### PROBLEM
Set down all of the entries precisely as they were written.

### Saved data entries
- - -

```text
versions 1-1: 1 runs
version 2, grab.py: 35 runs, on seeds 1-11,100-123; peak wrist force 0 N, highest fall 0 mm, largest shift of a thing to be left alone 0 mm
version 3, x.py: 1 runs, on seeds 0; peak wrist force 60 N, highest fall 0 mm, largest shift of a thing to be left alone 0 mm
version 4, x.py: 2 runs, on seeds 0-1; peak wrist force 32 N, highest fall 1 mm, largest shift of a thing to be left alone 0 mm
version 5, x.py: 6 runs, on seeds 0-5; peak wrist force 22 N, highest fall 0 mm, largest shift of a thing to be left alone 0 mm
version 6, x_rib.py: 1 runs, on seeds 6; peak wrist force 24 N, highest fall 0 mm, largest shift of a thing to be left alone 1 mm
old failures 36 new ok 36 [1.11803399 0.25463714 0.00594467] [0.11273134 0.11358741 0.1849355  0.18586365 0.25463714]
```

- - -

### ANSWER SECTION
```text
versions 1-1: 1 runs
version 2, grab.py: 35 runs, on seeds 1-11,100-123; peak wrist force 0 N, highest fall 0 mm, largest shift of a thing to be left alone 0 mm
version 3, x.py: 1 runs, on seeds 0; peak wrist force 60 N, highest fall 0 mm, largest shift of a thing to be left alone 0 mm
version 4, x.py: 2 runs, on seeds 0-1; peak wrist force 32 N, highest fall 1 mm, largest shift of a thing to be left alone 0 mm
version 5, x.py: 6 runs, on seeds 0-5; peak wrist force 22 N, highest fall 0 mm, largest shift of a thing to be left alone 0 mm
version 6, x_rib.py: 1 runs, on seeds 6; peak wrist force 24 N, highest fall 0 mm, largest shift of a thing to be left alone 1 mm
old failures 36 new ok 36 [1.11803399 0.25463714 0.00594467] [0.11273134 0.11358741 0.1849355  0.18586365 0.25463714]
```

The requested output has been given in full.